D’après Arthur Danto (1989 : 250), les adjectifs évaluatifs ne sont pas déplaçables dans le cadre du jugement esthétique : on ne peut dériver “ sont des dessins de fleurs puissantes ” de “ sont de puissants dessins de fleurs ” (le nom relié est important et

l’ensemble prédicatif adj.-nom est quasiment lexicalisé). Pourtant, par hypallage, de “ sont de puissants dessins d’athlètes ” on conclut parfois “ sont des dessins de puissants athlètes ” ou de “ est une belle peinture de x ” “ est une peinture d’un bel x ”. Cela parce que beau et

puissant peuvent se combiner avec des animés, mais on ne pourrait appliquer les adjectifs de fluide, puissant ou désenchanté, fréquents en critique artistique, à des fleurs réelles. Le

langage de la critique picturale, tout intentionnel qu’il soit, s’applique à l’objet réel, tangible. Danto s’oppose ici à Nelson Goodman (1990 : 114-115), qui propose une théorie “ métaphorique ” de l’adjectif : dans un coloris brutal, brutal est appliqué métaphoriquement à l’image, eu égard à son coloris seulement. Le dessin de la même image peut être tendre, même application métaphorique limitée au dessin. Il n’y a jamais de couple lexicalisé, la métaphore reste vivante. Goodman établit une différence entre L’image est

triste et L’image est grise : une image possède littéralement une couleur grise, appartient

réellement à la classe des choses grises ; mais c’est métaphoriquement seulement ou par dérivation qu’elle possède la tristesse. L’image est dénotée littéralement par le prédicat gris, métaphoriquement par le prédicat triste. Alors que dans La personne est triste, triste a un sens littéral. Il dit également que l’exemplification, c’est la possession plus la référence : un objet est plutôt un échantillon de “ rouge ” que de la rougeur. “ Si je vous demande la couleur de votre maison, vous pouvez me dire rouge, ou bien me montrer un éclat peint rouge, ou encore écrire rouge à l’encre rouge (prédicat, échantillon ou combinaison d’un prédicat et d’un échantillon). ” (pp. 84 et suivantes).

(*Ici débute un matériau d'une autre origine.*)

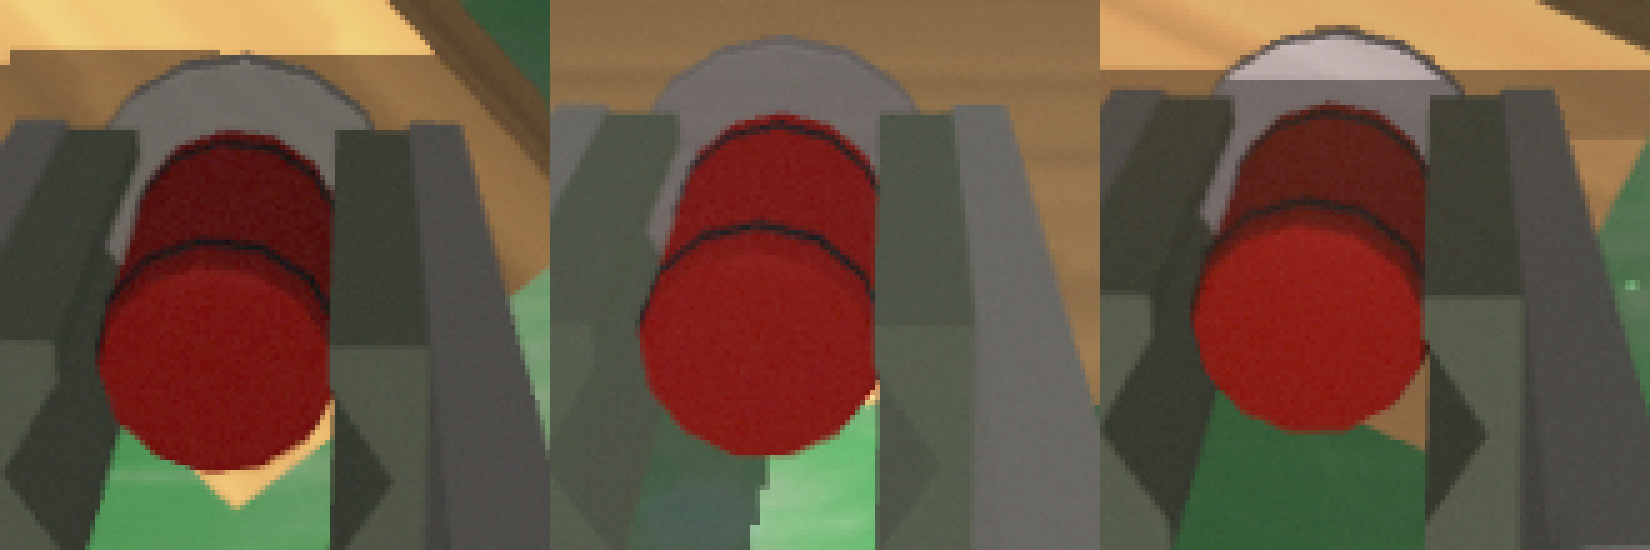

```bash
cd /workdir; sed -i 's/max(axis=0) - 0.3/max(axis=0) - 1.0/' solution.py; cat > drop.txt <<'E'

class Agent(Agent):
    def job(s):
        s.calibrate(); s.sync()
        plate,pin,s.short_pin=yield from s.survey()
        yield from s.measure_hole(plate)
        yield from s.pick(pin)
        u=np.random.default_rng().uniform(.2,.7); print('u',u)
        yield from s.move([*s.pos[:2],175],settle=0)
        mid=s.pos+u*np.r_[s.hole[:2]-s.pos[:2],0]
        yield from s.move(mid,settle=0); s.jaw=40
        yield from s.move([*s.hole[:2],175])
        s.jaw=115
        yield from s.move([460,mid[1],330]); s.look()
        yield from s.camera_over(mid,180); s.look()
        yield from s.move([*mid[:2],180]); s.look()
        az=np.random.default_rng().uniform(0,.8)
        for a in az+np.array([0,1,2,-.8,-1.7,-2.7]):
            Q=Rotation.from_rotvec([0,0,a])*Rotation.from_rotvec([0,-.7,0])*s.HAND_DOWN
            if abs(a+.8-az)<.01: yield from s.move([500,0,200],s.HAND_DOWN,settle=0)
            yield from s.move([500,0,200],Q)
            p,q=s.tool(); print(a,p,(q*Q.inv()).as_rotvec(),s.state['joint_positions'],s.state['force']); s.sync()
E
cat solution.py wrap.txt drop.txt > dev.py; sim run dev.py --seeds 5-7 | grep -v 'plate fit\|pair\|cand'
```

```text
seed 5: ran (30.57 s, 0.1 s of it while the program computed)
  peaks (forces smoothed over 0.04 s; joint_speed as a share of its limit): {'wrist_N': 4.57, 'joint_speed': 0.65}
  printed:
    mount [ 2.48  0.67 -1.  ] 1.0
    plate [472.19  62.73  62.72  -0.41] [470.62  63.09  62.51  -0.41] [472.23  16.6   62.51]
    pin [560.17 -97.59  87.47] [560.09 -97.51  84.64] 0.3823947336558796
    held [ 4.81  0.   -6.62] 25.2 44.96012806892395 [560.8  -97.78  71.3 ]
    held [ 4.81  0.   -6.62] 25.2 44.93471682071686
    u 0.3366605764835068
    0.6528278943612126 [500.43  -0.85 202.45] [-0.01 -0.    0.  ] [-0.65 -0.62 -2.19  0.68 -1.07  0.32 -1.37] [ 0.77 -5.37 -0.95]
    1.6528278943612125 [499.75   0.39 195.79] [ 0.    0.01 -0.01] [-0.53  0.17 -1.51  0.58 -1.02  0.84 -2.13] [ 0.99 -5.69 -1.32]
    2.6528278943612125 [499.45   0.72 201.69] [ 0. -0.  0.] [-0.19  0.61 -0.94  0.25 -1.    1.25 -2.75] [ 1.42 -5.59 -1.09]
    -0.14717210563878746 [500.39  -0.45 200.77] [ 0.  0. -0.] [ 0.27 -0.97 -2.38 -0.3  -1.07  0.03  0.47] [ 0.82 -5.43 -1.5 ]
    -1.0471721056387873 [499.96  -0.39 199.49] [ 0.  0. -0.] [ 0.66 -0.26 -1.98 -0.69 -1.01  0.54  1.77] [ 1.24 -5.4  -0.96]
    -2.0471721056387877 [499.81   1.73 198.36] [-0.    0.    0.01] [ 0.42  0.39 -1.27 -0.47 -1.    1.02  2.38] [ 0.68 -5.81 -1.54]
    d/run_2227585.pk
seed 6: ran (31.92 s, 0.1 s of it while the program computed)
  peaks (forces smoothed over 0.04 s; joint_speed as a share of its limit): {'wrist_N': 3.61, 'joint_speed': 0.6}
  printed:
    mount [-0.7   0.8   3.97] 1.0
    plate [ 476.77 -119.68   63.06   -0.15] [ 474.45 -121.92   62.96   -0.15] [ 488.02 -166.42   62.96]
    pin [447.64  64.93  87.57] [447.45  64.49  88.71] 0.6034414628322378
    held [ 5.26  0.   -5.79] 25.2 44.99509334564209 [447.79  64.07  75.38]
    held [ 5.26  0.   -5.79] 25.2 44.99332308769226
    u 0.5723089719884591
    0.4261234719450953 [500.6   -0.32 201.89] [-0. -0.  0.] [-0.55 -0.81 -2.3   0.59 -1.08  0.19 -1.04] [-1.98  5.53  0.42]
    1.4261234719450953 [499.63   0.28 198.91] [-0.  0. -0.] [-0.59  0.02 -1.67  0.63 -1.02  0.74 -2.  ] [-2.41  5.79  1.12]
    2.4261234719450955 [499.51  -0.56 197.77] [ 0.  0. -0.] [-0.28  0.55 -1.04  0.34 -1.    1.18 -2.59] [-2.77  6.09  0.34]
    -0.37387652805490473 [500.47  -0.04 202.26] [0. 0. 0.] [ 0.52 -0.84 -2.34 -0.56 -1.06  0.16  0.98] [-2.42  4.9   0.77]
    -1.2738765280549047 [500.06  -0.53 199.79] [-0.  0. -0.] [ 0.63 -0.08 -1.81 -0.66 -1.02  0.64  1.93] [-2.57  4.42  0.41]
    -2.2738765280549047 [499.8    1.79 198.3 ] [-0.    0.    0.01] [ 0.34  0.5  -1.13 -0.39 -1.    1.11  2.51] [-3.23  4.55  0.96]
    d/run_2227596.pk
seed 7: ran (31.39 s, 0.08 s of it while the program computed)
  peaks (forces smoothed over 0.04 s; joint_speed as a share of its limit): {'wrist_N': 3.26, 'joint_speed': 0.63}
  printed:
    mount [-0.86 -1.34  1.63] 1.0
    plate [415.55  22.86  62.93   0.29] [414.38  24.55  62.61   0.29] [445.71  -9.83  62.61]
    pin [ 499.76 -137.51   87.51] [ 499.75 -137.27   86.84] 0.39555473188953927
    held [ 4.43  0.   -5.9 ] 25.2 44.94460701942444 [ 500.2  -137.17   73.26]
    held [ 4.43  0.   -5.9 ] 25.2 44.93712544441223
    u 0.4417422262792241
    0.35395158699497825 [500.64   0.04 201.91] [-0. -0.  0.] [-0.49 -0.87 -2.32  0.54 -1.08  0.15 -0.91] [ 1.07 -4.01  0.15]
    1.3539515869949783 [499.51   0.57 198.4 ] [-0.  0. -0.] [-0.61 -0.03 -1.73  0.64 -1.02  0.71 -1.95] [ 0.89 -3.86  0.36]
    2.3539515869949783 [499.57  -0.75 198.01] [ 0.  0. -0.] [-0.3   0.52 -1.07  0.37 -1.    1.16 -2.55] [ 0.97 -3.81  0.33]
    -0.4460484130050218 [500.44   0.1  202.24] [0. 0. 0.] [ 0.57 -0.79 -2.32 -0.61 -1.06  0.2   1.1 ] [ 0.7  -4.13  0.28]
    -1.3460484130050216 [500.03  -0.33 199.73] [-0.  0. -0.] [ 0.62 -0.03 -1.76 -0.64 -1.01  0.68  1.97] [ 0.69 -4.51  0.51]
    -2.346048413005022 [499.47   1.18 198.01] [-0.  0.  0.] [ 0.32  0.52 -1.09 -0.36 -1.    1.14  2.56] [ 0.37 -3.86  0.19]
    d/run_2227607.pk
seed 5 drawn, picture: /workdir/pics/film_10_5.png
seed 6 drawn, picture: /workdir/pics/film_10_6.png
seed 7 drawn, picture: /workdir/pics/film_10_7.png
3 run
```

Pourtant, poursuit Danto, on trouve aussi des évaluatifs dans les œuvres d’art elles-mêmes, les romans par exemple. “ Dans Grandes Espérances, Dickens parle du “ puissant mouchoir ” de Mr. Jagger, mais il nous livre aussi un contexte qui justifie l’application de ce qualificatif à un accessoire si fragile. ” Ici, il faut introduire une distinction essentielle selon Danto : le but du langage de la critique esthétique est tout à fait différent de celui de l’artiste qui vise la transparence à travers la feintise (c’est-à-dire la production d’illusions). L’artiste ne cherche pas à faire naître la croyance que l’expression “ semblent être sucrés ” est vraie de raisins peints, comme le ferait le critique, mais plutôt que l’expression “ sont sucrés ” est vraie des raisins réels, la croyance étant en l’occurrence fausse du fait de la technique illusionniste parfaite de l’artiste. L’artiste cherche à établir la réalité de son œuvre tout en sachant que c’est du faux.